The UK and Australian systems have much in common, except that Australia uses prospective and the UK retrospective income for the initial assessment. Each then seeks to respond to some changes as they happen and others in an annual reconciliation. These are therefore complex systems, both in administration and in compliance costs, and involve more intrusiveness for recipients than Canada's system. This is especially true in the UK, where there are several tax credits and in-work benefits. There are also issues of equity and work incentives for the UK. Equity is compromised by the existence of the disregard, as this means that not everyone with the same income and circumstances in the current year ends up with the same award. The impact on work incentives is difficult to predict. It could be positive in that the disregard means that some increase in earnings is protected from a reduction in the tax credit award. On the other hand, the system is not very transparent and if people cannot understand the system they may be reluctant to risk their awards by increasing their earnings.

The annual reconciliation is very new to the UK benefits system and indeed to most UK taxpayers, who currently pay their income tax through PAYE and do not complete annual tax returns (unlike Canada and Australia). The Australian experience warns us of some of the problems that can arise.

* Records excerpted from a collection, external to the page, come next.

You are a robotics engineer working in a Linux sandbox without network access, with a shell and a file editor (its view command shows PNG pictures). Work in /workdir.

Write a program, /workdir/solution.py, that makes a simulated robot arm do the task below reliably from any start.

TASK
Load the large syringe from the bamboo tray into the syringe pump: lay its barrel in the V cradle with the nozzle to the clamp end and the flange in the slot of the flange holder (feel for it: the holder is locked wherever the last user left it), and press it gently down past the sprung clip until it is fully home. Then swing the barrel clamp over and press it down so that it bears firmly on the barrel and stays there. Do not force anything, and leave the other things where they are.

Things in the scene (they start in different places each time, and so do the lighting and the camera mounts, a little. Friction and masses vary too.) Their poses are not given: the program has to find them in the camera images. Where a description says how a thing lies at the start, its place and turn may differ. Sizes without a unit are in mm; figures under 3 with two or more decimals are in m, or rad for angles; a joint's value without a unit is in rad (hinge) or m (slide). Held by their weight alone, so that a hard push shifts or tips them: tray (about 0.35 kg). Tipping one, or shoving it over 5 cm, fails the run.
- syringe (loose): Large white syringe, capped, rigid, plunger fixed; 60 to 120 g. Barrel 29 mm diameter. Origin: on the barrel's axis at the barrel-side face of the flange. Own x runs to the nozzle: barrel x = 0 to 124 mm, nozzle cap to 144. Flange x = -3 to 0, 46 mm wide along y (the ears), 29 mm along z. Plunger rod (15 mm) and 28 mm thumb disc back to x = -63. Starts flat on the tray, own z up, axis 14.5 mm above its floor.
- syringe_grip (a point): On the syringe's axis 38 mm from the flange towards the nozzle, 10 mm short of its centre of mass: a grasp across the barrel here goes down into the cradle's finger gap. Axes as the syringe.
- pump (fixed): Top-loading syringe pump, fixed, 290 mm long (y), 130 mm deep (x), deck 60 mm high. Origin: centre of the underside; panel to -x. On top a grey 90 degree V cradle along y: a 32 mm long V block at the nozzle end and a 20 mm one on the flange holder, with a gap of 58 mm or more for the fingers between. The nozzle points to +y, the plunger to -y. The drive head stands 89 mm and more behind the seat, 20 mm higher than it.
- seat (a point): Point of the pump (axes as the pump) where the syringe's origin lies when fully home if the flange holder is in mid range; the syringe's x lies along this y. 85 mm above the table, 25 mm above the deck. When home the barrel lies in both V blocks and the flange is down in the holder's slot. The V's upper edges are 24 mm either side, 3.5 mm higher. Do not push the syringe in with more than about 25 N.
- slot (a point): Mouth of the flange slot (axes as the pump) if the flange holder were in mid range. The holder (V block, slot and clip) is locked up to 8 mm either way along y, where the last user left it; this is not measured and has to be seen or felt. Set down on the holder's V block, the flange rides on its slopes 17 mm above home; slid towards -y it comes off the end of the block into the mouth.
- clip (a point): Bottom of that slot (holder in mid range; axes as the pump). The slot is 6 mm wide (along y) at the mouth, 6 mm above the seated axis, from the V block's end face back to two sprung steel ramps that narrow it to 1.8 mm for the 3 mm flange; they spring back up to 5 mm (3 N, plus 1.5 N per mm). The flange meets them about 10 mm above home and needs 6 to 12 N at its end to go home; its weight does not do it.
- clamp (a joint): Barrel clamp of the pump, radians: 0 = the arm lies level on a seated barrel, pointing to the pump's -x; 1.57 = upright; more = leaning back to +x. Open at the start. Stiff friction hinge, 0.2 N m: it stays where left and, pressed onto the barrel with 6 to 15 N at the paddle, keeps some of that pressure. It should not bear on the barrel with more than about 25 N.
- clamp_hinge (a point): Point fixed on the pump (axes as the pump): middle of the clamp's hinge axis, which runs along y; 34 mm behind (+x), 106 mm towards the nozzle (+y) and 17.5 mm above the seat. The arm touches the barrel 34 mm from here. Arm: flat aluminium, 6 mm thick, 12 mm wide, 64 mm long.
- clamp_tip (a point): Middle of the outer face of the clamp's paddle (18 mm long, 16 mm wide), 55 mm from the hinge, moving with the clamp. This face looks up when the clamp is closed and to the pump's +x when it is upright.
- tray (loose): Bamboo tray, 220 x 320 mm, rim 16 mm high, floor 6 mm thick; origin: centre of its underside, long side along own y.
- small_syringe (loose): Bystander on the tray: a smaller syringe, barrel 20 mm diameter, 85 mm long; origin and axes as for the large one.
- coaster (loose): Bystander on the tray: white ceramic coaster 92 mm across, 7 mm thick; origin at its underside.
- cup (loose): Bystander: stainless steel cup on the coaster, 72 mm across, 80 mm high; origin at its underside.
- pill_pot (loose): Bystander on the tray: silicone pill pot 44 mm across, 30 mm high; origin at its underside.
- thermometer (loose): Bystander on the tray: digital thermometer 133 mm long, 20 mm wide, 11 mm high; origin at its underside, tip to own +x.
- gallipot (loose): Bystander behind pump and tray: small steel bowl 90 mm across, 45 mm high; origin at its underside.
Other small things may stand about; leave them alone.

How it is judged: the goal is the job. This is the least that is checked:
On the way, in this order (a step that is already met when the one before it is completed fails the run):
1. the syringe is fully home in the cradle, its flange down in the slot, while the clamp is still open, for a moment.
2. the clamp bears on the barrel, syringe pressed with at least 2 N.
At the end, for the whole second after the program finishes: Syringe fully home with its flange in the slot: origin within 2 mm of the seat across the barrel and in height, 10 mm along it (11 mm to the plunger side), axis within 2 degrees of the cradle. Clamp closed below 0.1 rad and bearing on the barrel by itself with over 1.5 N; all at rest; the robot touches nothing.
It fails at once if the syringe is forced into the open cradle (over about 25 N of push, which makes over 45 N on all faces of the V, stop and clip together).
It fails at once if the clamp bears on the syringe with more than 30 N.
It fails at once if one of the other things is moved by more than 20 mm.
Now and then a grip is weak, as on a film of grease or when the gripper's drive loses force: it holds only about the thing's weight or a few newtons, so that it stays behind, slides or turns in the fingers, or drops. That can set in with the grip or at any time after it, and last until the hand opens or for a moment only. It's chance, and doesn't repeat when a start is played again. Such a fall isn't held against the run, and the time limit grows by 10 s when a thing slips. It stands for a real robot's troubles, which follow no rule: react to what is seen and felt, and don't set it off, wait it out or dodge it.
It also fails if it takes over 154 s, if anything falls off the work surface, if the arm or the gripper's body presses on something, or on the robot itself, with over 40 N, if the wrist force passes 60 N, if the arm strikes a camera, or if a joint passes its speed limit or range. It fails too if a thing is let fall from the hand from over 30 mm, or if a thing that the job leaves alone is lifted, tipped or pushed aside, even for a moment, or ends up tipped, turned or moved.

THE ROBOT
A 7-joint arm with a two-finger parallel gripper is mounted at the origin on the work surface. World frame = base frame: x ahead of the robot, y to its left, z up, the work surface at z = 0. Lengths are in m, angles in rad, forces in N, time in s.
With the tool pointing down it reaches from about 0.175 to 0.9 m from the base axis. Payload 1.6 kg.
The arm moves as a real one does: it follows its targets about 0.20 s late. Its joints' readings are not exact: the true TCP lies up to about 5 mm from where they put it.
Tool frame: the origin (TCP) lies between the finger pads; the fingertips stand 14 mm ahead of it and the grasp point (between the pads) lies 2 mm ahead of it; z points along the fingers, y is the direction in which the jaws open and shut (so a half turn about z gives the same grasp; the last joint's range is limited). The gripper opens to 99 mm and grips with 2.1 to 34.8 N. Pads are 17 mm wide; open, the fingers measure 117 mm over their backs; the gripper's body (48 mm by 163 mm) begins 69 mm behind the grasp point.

A key lesson for the Inland Revenue is that it will be critical to ensure that all potential recipients have the right information and advice at the right time.

About the project

This project developed out of a previous project, also supported by the Joseph Rowntree Foundation, which examined benefits for children in the UK, Australia, Canada and the US (K. Battle and M. Mendelson (eds) Benefits for children: A four country study, Canada: The Caledon Institute of Social Policy, 1998; see The Working Families Tax Credit: Options and evaluation (JRF Foundations, Ref: 278) and Why special tax credits for low-income working families are being abandoned in Canada (JRF Findings, Ref: 148). The first project examined the full range of cash benefits and tax credit support for children in these countries. This follow-up project, involving discussions and written contributions among country experts, concentrated upon the issue of responsiveness to income changes: a key issue in policy design. The comparative analysis of responsiveness in the three systems has benefited greatly from input and comments from officials and researchers in all three countries, and from the comments of participants at a policy seminar held at HM Treasury in December 2002, and the researchers are most grateful for this.